You state that Thatcher “devised her own crisis stunt by going to war against Argentina for the Falklands in 1982.
Perhaps I am reading more into this than you intended, but you appear to be stating that Thatcher deliberately started that war.
As I read things—based only on Wikipedia and memories, I admit—the history of who possessed the Falklands islands exactly when is complex,
http://en.wikipedia.org/wiki/Falkland_Islands
http://www.guardian.co.uk/flash/0,5860,659004,00.html
but that the British have held control of the islands continuously since 1834. Or, 179 years.
While the Argentine government has disputed Britain's claim to the islands in the U.N. since the
1960s, that's still roughly 131 years of clear possession of the Falklands by the British.
Moreover, the residents of the islands appear overwhelmingly to prefer to be under British rule, and, I presume, to be British citizens. This is expressed in both the Wikipedia article, and here:
http://www.usatoday.com/story/news/world/2013/03/10/falkland-referendum/1973351/
As I understand it per the Wikipedia article, a despotic Argentinian government spontaneously chose to invade the Falklands in 1982.
My understanding of events even at the time—though I admit I was not paying a huge amount of attention in 1982—paralleled that of the foregoing Wikipedia article:
“By exploiting the long-standing feelings of Argentines towards the islands, the nation's ruling military junta sought to divert public attention from Argentina's poor economic performance and growing internal opposition.”
In other words, it was a nationalistic diversion on the part of a faltering Argentinian military junta.
Was there a British provocation of which I am unaware?
And if not, what would you have had Thatcher do?

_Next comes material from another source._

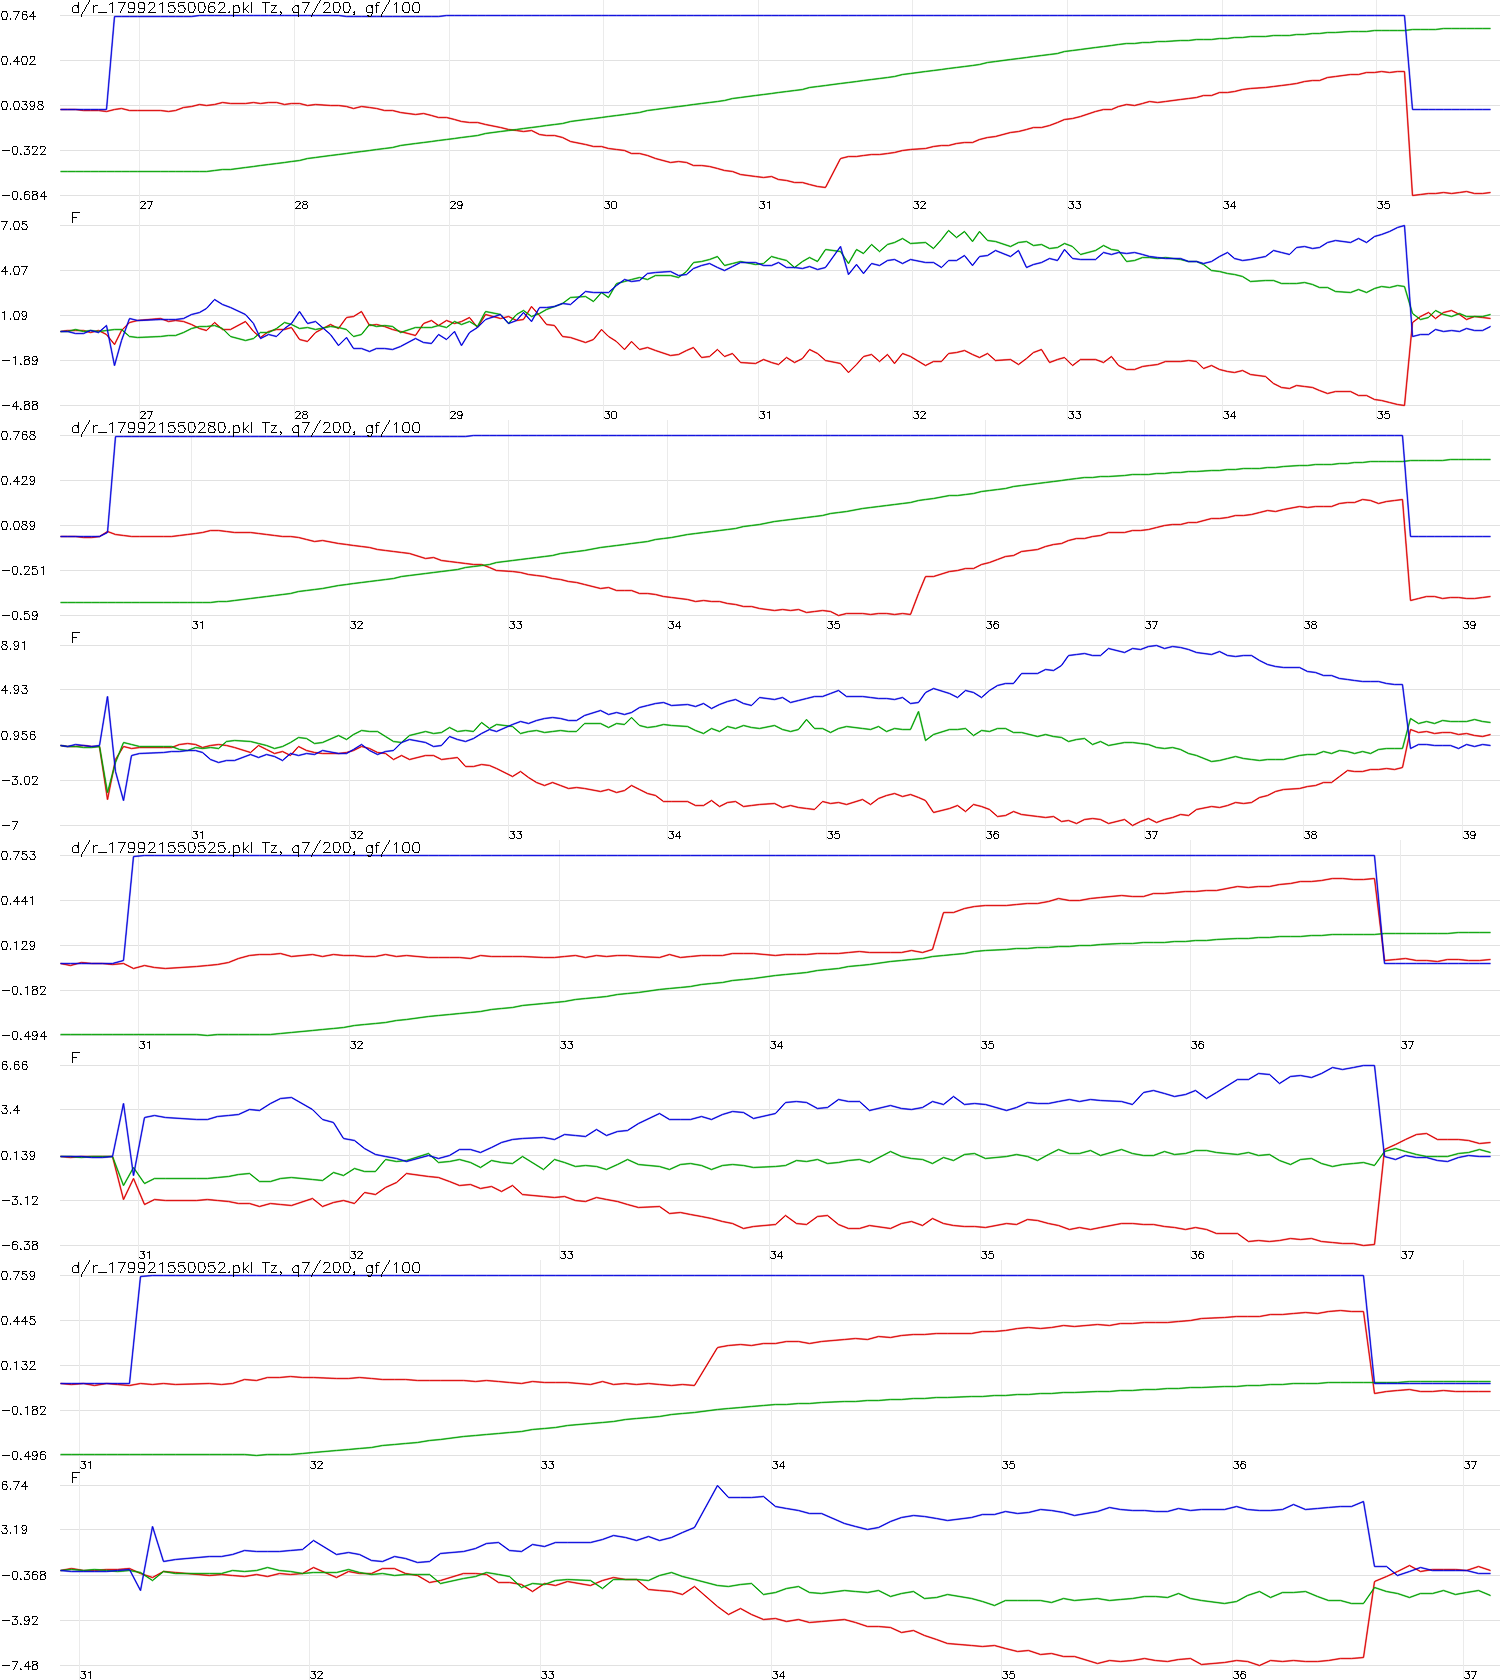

Enter into interminable, Jimmy Carter-like negotiations with Argentina with the “assistance” of the United Nations, turning the Falkland Islands situation into another 65-year-long, Israeli-Palestinian stand-off?
Thatcher acted quickly and decisivly on behalf of people who thought of—and still think of— themselves as British, just as I would expect any American president to do if my state of New Mexico were it to be invaded by, say, Mexico, in an effort to re-exert its claims—many of which have written, treaty-based factuality, and which are a little more recent than Argentina's claim to the Falklands— to my neck of the woods?
Most if not all of us here now think of ourselves as Americans, not Mexicans.
What would you expect Thatcher to do?
Again, if there are British provocations of which I am unaware, I would be happy to learn about them.